On August 31, 1978, at approximately 9:00 A.M., an apartment in Roxbury was entered by a black male wearing a ski hat with a nylon stocking partially covering his face. This male proceeded to rape, rob and severely beat the apartment's occupant, a fifty-seven year old woman. As he left, the assailant set fire to the apartment. Stephen B. Jones was subsequently indicted for seven major crimes. 1 He filed a pretrial motion to suppress out-of-court and proposed in-court identifications by the victim. 2 Following a hearing at which the victim and a police detective testified in detail, a Superior Court judge made findings and rulings and ordered the identifications suppressed.

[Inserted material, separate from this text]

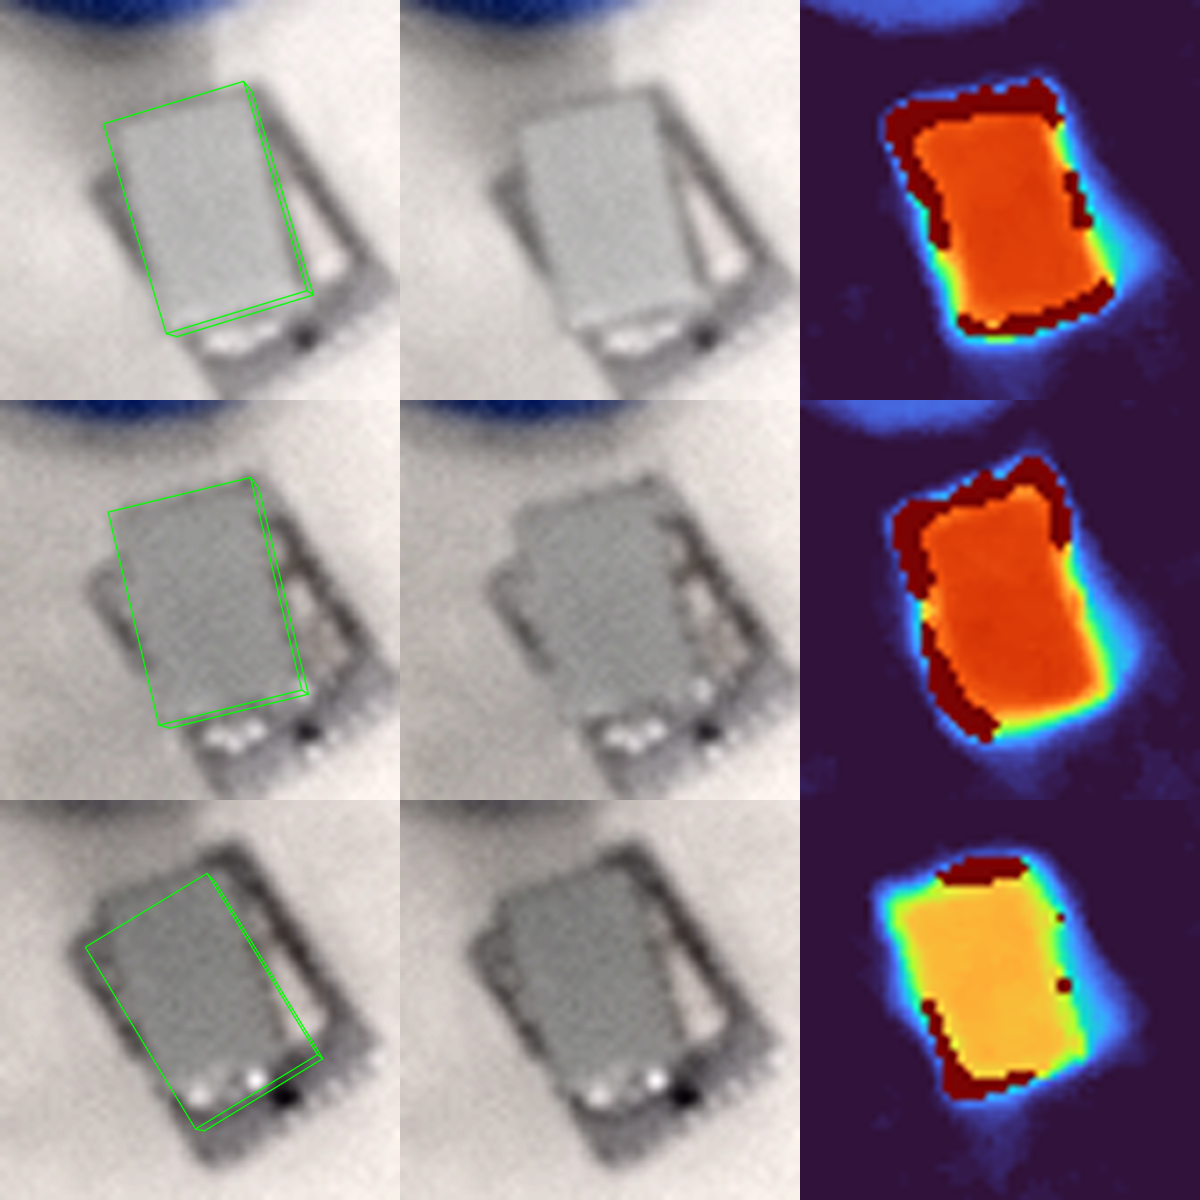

The Commonwealth was permitted an interlocutory appeal (G.L. c. 278, § 28E), and that appeal has been transferred here (G.L. c. 211, § 4A). We reverse.

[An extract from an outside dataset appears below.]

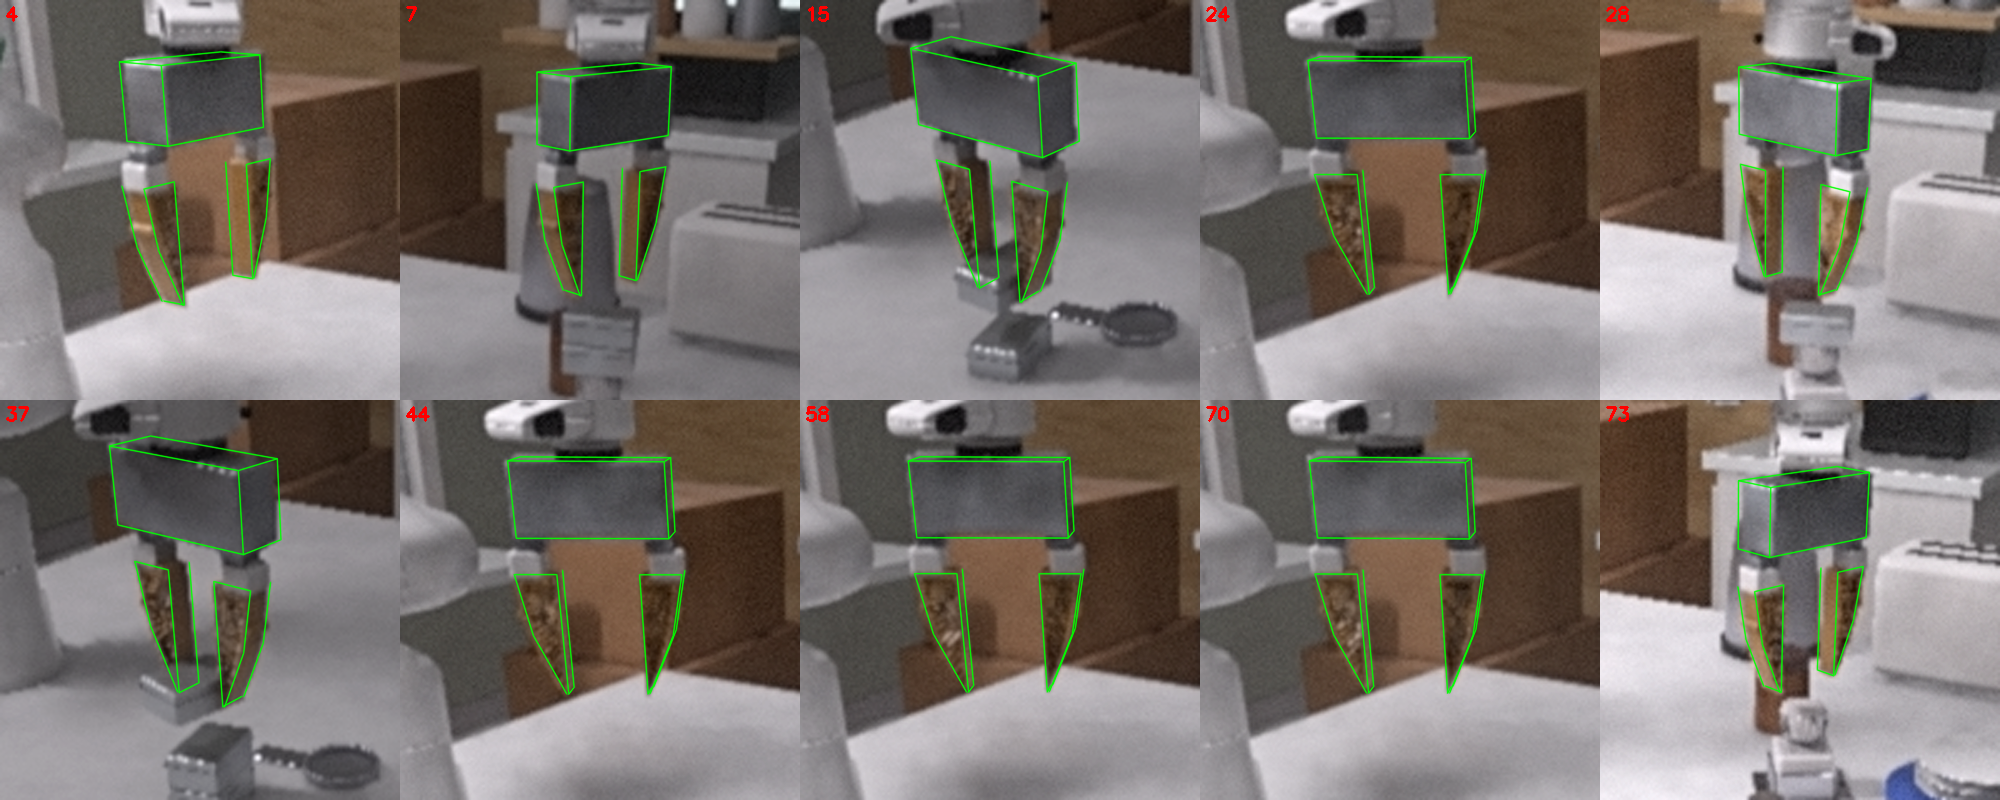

The following is a summary of the relevant evidence at the hearing on the motion. Shortly after the crimes had occurred, Detective Emmet F. McNamara, attached to District 2, received information that the assailant was a black male, in his twenties about five feet ten inches tall, weighing approximately 150 pounds and wearing a striped ski hat. 3 At the scene the detective ascertained the assailant's escape route down a nearby dirt road. On the road a ski hat containing a rolled up lady's stocking was discovered. A closer look at the hat revealed a piece of tape inside bearing the printed name of Stephen Jones. Pursuing this lead, the detective ascertained that two black males with the name of Stephen Jones, one of whom was the defendant, lived in the vicinity of the victim's apartment. A visit to the victim at the hospital produced a positive identification of the ski hat as that worn by her assailant ("That's the hat"), and an identification of the stocking as resembling the one covering her attacker's face. The demonstrative tape in the hat was not brought to the victim's attention, nor did she independently observe it when she examined the hat. The detective next assembled several mugshot photographs of black males for viewing by the victim. The defendant's picture was not among this array; a photograph of the other Stephen Jones was. She rejected all the photographs and in particular rejected the photo of the other Jones as "too dark skinned."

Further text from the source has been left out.